刚想继续闭着眼睛眯着,感觉到了有人在摸自己的额头。
鹿子初睁开了眼睛,看到有人俯身过来看他。
迎面而来的就是一双很好看的瑞凤眼。
“醒了?”鹿青崖看到鹿子初惨白的脸几乎都要和医院的床单融为了一体。瓜子脸白得瘆人,一双眼睛漂亮得很,但现在却是一片幽深,跟一张白纸上戳出来两个洞一样。让人看了,只会心里“咯噔”一声。
他把人扶起来,倒了一杯温水塞在他手心,“先喝点儿吧,暖一暖胃。”
鹿子初有些受宠若惊。不是一杯水的缘故,而是一睁眼就能看到鹿青崖。
“鹿医生今天不忙吗?”
鹿青崖一笑,仿佛只是为了安慰他,而非他天生爱笑,“说来也奇怪。平日里忙得四脚朝天,想休息一会儿都不行。今天很反常,离开门诊这么久了,都没人给我打电话。”
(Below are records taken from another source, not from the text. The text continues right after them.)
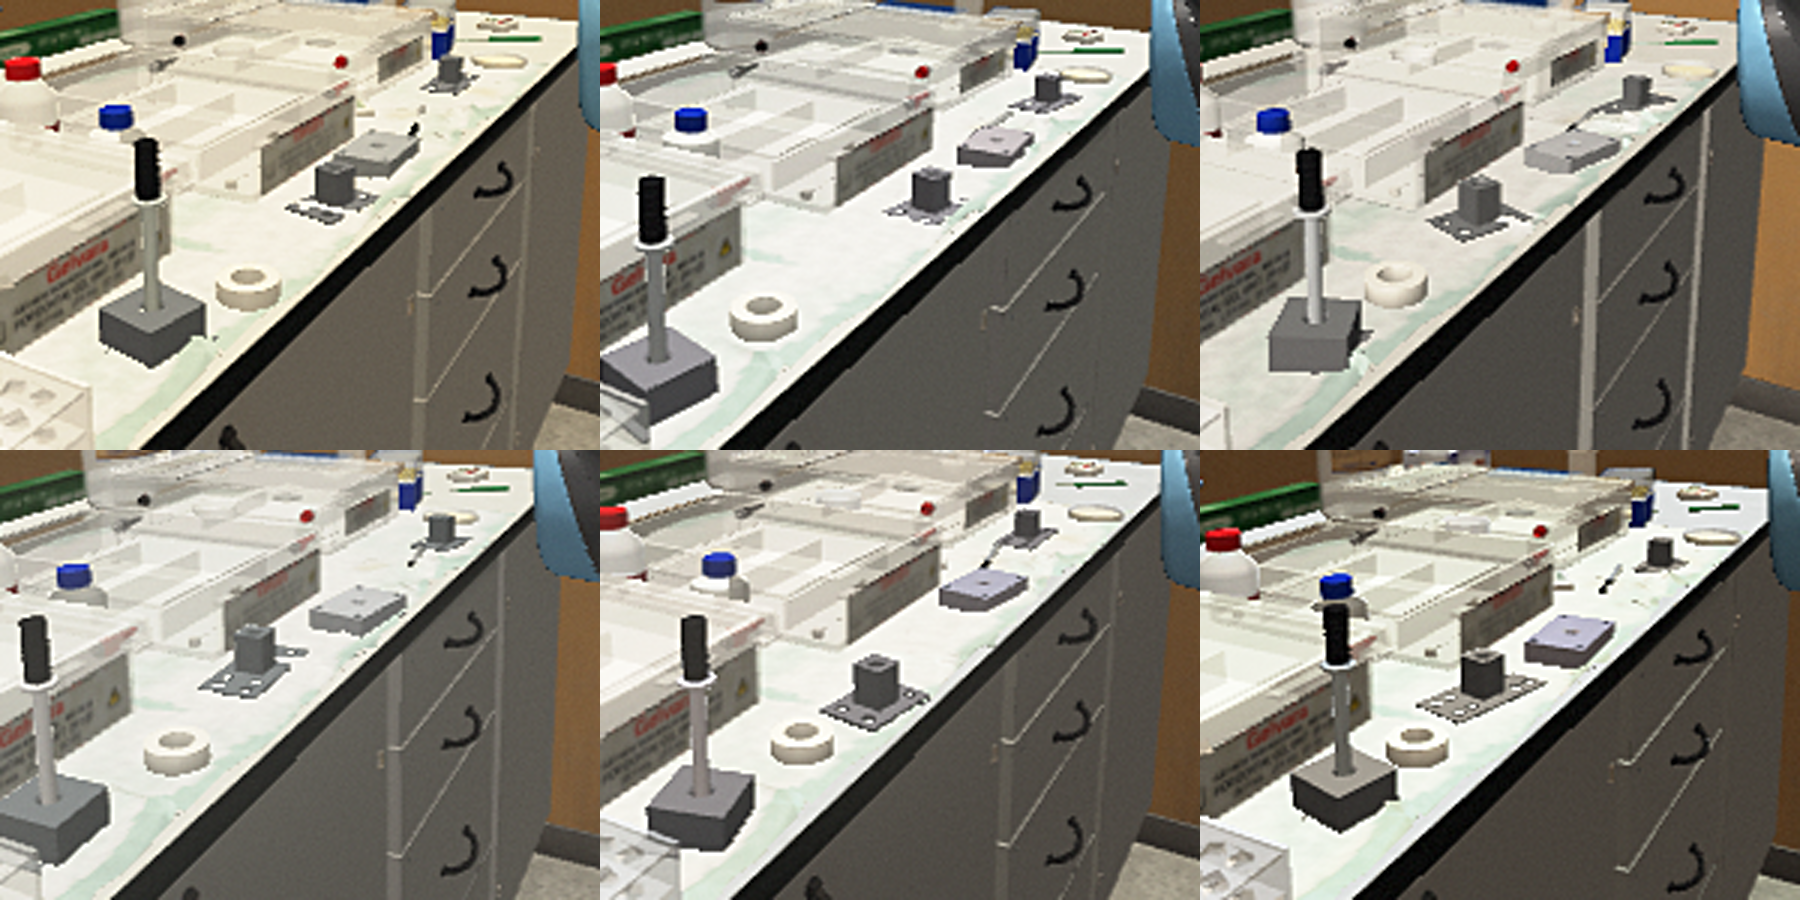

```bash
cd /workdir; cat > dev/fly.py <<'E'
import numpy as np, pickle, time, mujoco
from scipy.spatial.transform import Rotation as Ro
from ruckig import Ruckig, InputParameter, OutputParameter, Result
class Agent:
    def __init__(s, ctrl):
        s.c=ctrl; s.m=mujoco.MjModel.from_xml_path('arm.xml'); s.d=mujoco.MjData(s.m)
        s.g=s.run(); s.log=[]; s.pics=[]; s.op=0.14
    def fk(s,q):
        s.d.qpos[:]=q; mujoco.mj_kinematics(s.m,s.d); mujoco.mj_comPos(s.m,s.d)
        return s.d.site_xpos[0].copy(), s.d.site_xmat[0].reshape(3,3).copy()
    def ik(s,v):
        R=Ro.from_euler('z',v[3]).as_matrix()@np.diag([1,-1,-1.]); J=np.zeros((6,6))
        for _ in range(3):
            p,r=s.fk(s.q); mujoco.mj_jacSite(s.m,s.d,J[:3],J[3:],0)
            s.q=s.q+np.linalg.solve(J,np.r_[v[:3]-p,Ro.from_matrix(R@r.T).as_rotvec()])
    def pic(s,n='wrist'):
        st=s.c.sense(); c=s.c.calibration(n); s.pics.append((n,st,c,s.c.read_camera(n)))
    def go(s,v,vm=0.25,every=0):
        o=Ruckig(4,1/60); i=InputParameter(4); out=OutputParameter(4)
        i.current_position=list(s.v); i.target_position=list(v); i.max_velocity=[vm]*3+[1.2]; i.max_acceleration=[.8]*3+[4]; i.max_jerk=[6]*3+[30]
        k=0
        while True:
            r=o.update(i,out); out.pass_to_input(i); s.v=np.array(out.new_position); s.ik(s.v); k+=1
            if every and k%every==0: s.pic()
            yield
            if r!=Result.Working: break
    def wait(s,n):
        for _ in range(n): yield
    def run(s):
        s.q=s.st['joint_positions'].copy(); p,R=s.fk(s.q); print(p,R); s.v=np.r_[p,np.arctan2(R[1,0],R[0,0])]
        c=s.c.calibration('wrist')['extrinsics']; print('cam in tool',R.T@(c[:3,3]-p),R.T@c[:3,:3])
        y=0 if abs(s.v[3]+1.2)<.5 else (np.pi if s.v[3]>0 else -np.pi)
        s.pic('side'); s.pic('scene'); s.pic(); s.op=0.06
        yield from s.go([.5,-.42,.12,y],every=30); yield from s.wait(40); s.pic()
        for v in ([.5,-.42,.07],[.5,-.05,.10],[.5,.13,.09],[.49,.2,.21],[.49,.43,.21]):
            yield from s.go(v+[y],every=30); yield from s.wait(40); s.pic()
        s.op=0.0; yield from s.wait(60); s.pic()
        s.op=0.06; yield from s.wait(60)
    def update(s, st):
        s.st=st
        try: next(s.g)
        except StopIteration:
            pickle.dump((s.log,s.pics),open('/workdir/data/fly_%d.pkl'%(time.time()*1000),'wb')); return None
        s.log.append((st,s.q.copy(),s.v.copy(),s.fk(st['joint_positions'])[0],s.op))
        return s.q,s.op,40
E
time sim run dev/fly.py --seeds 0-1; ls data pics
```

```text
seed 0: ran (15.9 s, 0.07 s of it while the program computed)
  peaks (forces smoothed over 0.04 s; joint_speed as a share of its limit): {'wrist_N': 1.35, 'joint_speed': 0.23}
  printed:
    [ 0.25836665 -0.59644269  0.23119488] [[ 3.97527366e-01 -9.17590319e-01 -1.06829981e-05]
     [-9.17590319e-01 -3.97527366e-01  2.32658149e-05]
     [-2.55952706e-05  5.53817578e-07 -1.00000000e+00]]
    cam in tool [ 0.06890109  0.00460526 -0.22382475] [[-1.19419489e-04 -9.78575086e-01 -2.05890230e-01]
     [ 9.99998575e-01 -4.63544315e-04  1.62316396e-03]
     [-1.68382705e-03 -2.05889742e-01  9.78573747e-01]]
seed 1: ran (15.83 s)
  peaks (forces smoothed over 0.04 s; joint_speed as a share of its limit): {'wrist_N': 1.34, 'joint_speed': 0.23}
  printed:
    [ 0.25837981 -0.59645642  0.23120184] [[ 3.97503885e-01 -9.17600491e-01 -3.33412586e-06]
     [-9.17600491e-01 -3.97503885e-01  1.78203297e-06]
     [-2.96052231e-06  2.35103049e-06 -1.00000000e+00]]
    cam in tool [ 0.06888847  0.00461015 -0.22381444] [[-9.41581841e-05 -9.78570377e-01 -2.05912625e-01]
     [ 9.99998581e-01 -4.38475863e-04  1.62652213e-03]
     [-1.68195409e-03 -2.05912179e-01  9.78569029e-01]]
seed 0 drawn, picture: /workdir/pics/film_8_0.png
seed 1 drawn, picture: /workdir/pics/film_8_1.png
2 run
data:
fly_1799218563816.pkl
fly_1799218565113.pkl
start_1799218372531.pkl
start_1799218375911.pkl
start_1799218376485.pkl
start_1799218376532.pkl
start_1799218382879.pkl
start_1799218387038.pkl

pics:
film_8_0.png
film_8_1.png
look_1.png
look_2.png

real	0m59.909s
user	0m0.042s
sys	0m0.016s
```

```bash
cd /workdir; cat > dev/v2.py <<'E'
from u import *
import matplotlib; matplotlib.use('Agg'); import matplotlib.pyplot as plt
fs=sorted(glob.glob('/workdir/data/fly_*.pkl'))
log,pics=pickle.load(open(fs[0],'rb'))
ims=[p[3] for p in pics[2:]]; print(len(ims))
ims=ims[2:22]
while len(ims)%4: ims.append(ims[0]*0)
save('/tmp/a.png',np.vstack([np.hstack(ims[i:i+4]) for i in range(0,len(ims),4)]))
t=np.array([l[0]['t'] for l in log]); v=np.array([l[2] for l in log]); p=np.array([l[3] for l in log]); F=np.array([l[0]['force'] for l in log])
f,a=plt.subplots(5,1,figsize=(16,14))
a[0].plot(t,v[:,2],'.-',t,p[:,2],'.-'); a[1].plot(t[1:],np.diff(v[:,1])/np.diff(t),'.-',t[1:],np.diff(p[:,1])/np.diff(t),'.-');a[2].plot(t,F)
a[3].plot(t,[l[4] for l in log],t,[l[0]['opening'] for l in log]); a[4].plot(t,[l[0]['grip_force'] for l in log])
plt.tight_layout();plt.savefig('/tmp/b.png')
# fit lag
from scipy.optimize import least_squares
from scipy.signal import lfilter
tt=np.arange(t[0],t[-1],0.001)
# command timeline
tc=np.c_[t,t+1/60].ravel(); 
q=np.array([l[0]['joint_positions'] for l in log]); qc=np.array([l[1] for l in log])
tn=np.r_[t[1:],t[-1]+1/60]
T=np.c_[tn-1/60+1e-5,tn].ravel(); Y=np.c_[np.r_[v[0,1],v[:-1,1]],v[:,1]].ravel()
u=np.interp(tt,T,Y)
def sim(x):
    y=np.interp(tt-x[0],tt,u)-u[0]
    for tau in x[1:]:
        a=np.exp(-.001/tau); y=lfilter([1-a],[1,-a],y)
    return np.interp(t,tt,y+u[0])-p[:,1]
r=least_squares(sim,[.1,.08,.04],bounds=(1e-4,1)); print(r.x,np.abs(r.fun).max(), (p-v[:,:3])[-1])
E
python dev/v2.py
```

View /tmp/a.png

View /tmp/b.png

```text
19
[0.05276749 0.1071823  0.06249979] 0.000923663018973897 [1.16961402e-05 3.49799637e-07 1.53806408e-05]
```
说完,把桌子上摊开的书和各类病例单收拾起来,头朝着一边的保温饭盒一点,“饿了吧,要不吃点儿?”
鹿子初一愣,他一直觉得鹿青崖有些高冷。和费明泽一样,属于自持身份,不会和其他人太过亲近的人。
最近的几次谋面,他也给人一种冷静、疏离的感觉。始终是那种礼貌又有距离感的人。
他没想到他会陪着自己,“是不是图南他拜托你——”
鹿青崖似乎明白他的意思,立刻出声打断了他的胡思乱想,“哦,江律也拜托过。不过我擅作主张,把贴心值又加高了二分之一。”
“为什么?我看鹿医生平日里很高冷的。没想到也会这么平易近人。”
“高冷?”鹿青崖啼笑皆非,“这就是你给我的人设标签?”
“我是说,看起来——”鹿子初忙不迭解释。他意识到鹿青崖似乎不太喜欢这个说辞,也可能是他误解了自己的意思,于是说,“我是说,有点儿让人害怕,不是说您目中无人——我的意思是——”
越说越乱,越说越不能自圆其说。鹿子初只好不再吭声。
鹿青崖没有说话,把保温饭盒打开,带着中草药的肉类香气扑面而来。
鹿子初开始无话找话,转移话题,“你们医院的伙食这么好吗?”
“家里的一家餐厅做的。平日里主打的也是养生餐和药膳。”
鹿子初的确有些饿了,于是也不客气,端过来吃了起来。
鹿青崖坐在不远处,看手里的病历和医学文献,偶尔也会写写划划。
鹿子初吃完以后,他来收拾东西,看了一眼窗外说,“今天天气不错,我推你出来走走吧。”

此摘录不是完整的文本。